All the literature, patent application, and technical standards cited herein are also herein incorporated to the same extent as provided for specifically and severally with respect to an individual literature, patent application, and technical standard to the effect that the same should be so incorporated by reference.

EXPLANATION OF REFERENCES

• 10 Resin Molded Article
• 11 Main Body Portion
• 12 Protruding Portion
• 13 Foamed Layer
• 14 Skin Layers
• 15 Tip Portion
• 18 Molding Apparatus
• 20 Fixed Mold
• 22 Cavity
• 24 Movable Mold
• 26 Mold
• 28 Slidable Mold
• 30 Automobile Body
• 31 Controller
• 32 Cylinder Portion
• 34 Piston Portion
• 36 Rod
• 38 Gate
• 40 Injector

Claims

1. A resin molded article comprising:

a main body portion having a design face and an opposite face thereto, and having a first foamed layer formed inside the main body portion;

a protruding portion that is provided at an edge portion of the main body portion, and that protrudes toward a side opposite from the design face in a thickness direction of the main body portion; and

a concavity that is recessed from a surface of the opposite face toward a thickness direction side of the main body portion at a root portion of the protruding portion at the opposite face.
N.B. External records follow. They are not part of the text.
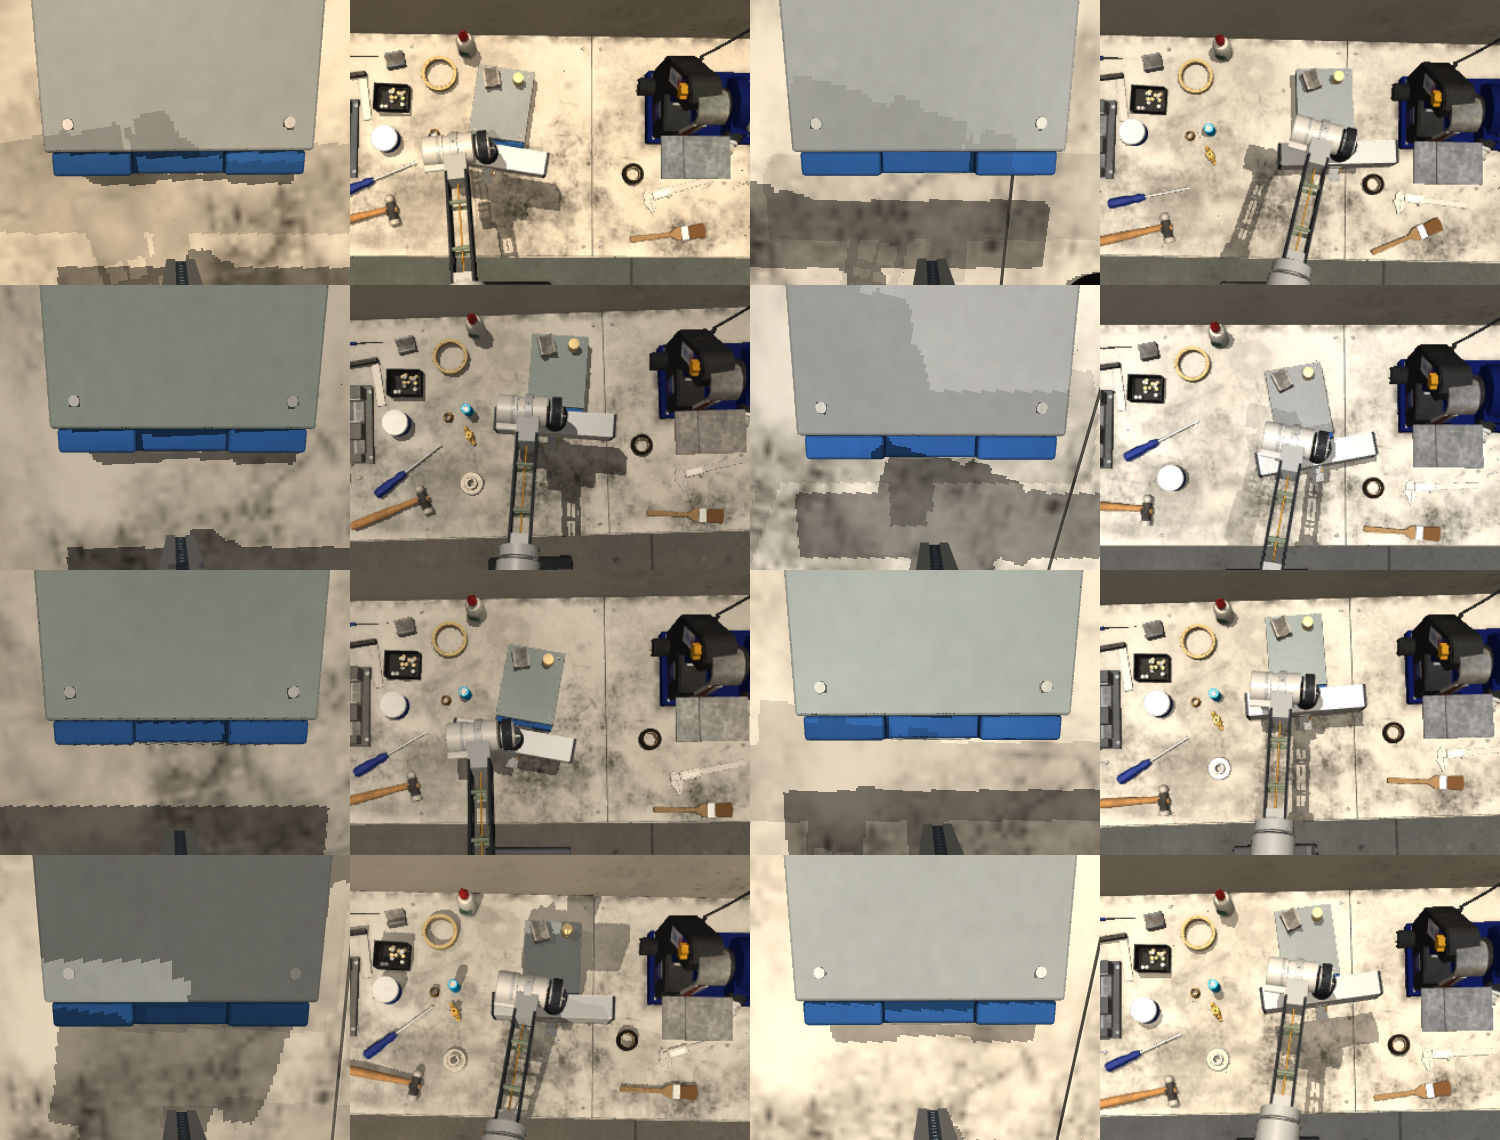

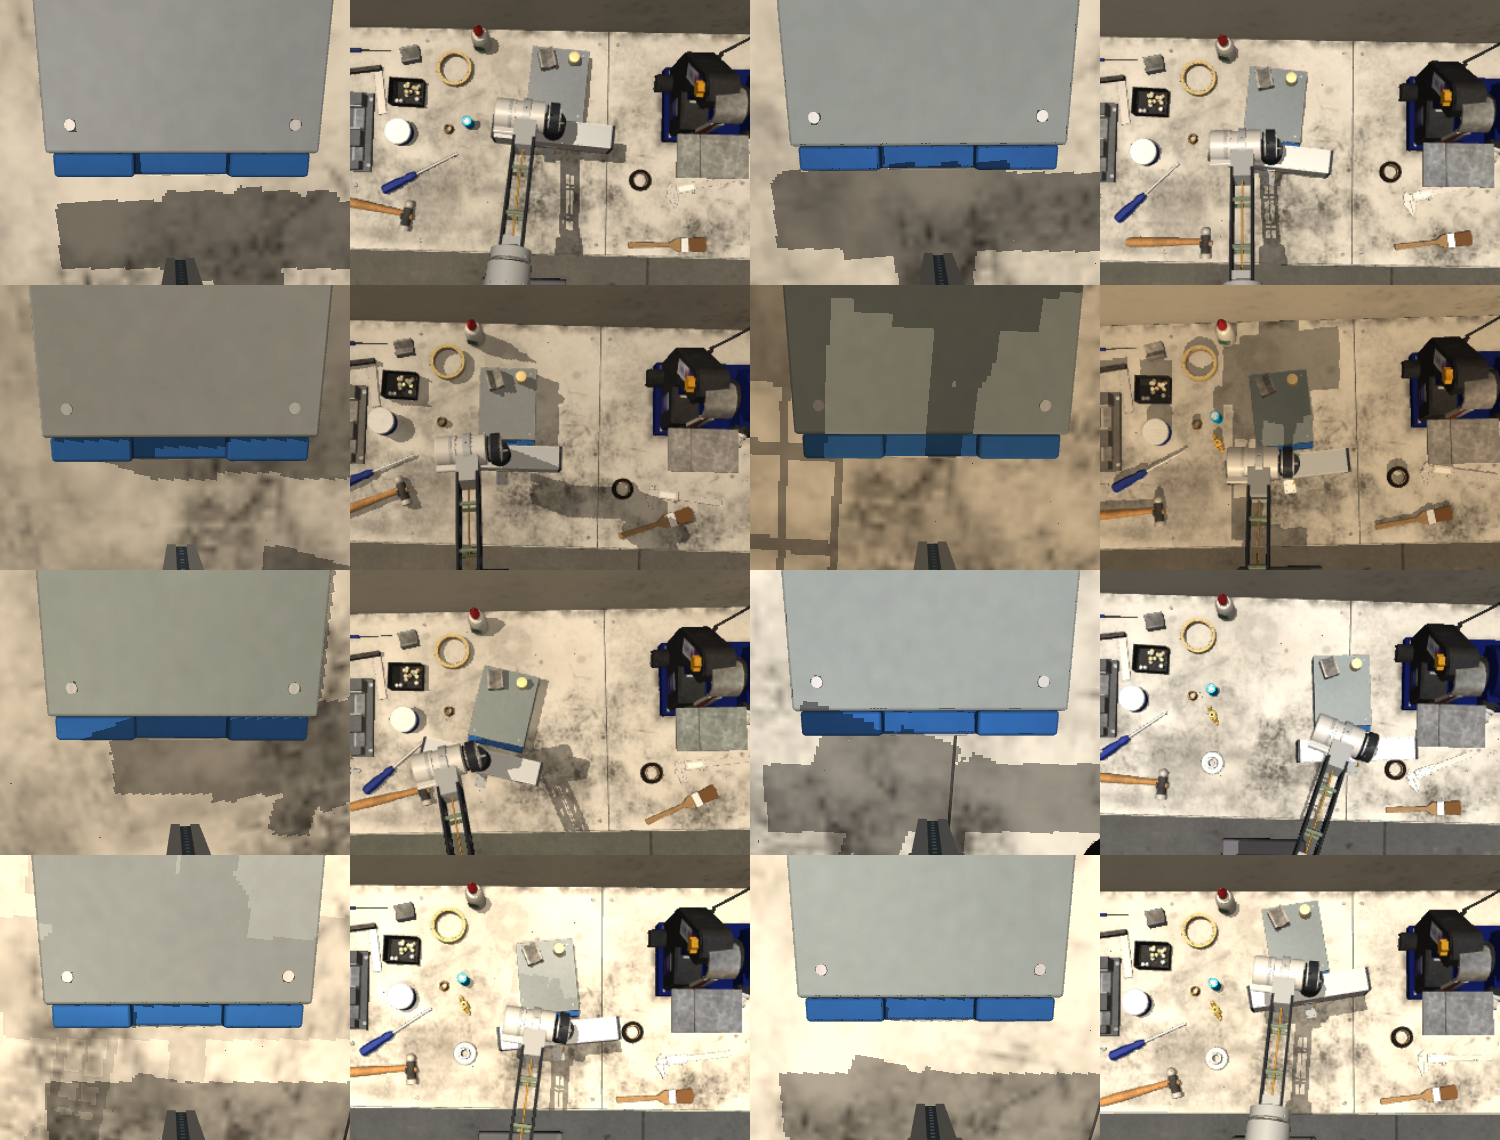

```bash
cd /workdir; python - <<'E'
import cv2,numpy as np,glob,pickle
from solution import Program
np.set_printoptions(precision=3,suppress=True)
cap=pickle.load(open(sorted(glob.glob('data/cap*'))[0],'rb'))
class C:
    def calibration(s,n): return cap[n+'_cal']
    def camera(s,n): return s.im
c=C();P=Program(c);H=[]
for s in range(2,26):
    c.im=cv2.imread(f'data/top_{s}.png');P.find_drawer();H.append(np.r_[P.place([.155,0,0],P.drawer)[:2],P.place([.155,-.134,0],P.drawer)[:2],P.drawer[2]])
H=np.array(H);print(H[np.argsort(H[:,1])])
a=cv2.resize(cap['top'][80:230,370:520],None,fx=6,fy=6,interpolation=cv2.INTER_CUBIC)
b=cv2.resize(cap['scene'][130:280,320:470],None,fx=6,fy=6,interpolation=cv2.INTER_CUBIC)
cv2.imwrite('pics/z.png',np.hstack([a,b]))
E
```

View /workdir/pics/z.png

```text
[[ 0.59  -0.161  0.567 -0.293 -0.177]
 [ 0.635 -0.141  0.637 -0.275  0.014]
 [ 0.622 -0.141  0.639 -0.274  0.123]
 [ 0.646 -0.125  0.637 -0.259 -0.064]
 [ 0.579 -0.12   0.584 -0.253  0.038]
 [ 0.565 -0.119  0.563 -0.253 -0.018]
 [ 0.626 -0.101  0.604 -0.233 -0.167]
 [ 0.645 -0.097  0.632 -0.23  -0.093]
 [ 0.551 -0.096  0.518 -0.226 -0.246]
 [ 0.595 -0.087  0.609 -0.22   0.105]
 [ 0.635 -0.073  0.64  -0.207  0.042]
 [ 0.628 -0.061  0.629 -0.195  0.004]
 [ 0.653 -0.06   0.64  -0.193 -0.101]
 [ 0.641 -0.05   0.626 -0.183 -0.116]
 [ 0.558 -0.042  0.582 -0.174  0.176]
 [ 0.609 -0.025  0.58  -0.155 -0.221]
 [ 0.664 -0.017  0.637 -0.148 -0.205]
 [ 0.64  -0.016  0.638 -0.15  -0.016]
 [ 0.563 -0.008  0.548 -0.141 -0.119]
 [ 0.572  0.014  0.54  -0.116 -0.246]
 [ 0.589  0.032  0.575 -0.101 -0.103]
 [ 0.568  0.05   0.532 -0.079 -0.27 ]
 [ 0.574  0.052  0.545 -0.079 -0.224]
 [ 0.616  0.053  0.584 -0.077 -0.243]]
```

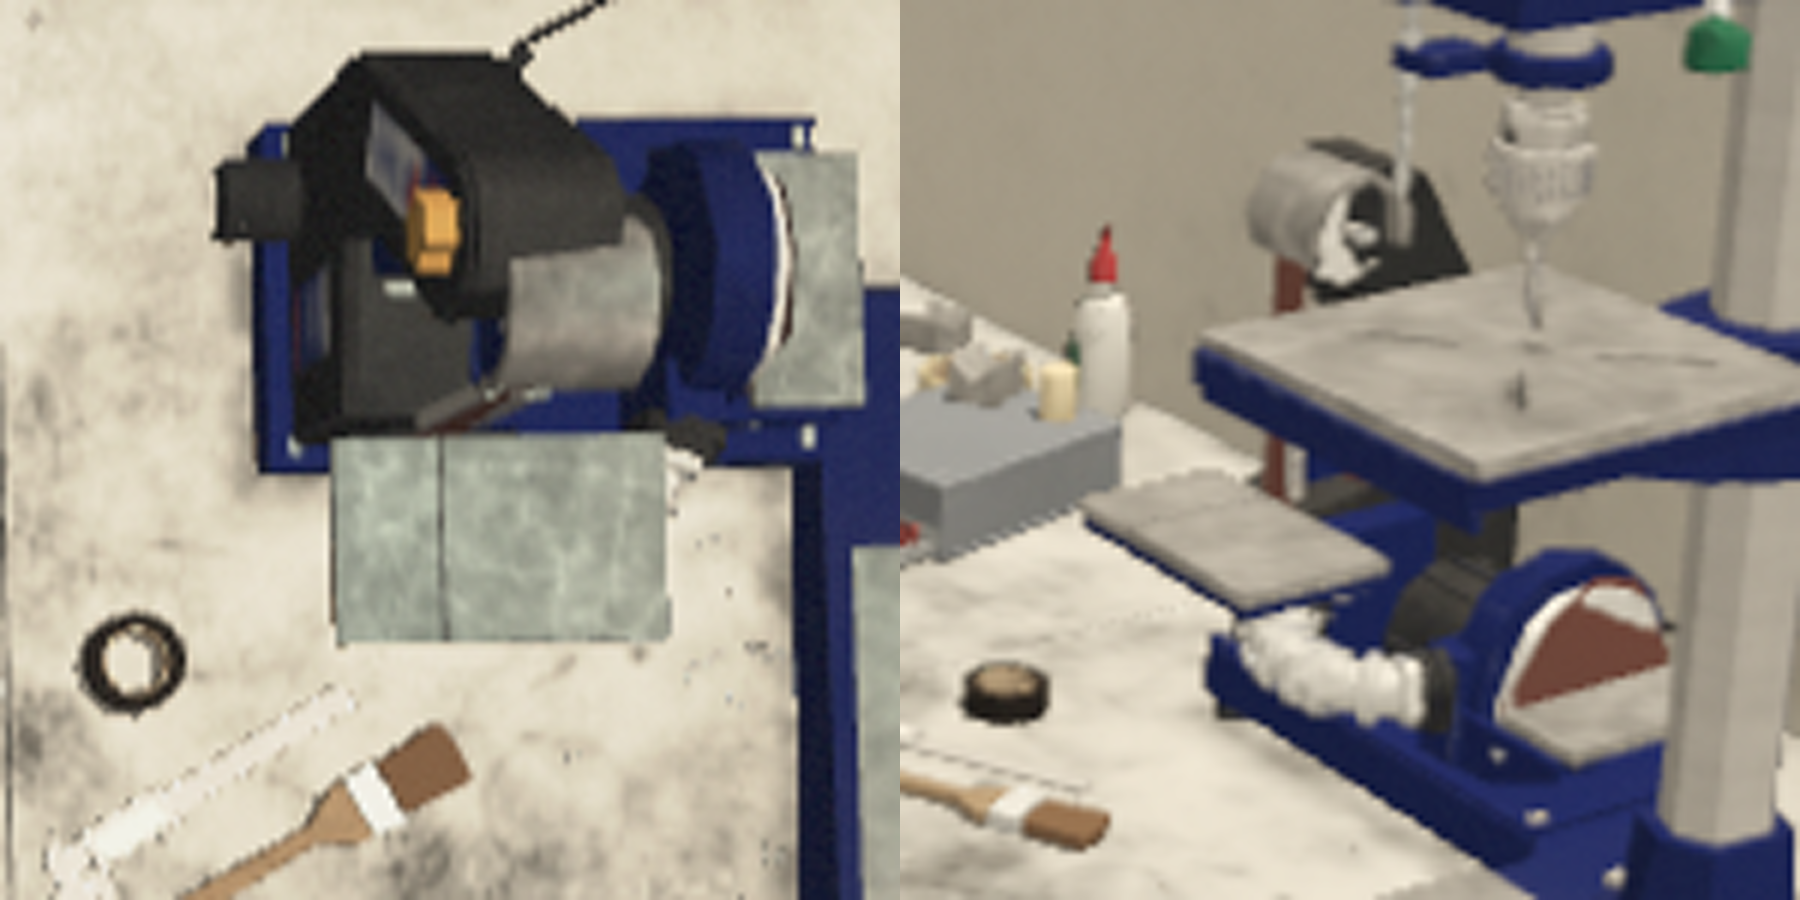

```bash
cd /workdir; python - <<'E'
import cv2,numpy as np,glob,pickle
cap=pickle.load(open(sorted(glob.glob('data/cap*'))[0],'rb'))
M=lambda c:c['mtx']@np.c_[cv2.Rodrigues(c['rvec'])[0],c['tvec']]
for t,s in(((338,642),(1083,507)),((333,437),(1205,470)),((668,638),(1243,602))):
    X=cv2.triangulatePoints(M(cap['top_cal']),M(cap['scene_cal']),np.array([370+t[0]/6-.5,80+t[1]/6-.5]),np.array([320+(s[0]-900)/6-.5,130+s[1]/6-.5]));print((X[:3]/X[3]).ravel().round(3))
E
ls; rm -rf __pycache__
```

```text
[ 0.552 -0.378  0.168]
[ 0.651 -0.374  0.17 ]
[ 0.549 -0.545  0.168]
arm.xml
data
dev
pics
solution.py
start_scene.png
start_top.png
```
2. The resin molded article according to claim 1, wherein:

both faces of the first foamed layer are covered with a pair of first skin layers, and

a thickness A1 of the first foamed layer is larger than a total thickness B1 of the pair of first skin layers.

3. The resin molded article according to claim 1, wherein:

the protruding portion has a second foamed layer and a pair of second skin layers by which both faces of the second foamed layer are covered, and

a thickness A2 of the second foamed layer is smaller than a total thickness B2 of the pair of second skin layers by which both faces of the second foamed layer are covered.

4. The resin molded article according to claim 2, wherein:

the protruding portion has a second foamed layer and a pair of second skin layers by which both faces of the second foamed layer are covered, and

a thickness A2 of the second foamed layer is smaller than a total thickness B2 of the pair of second skin layers by which both faces of the second foamed layer are covered.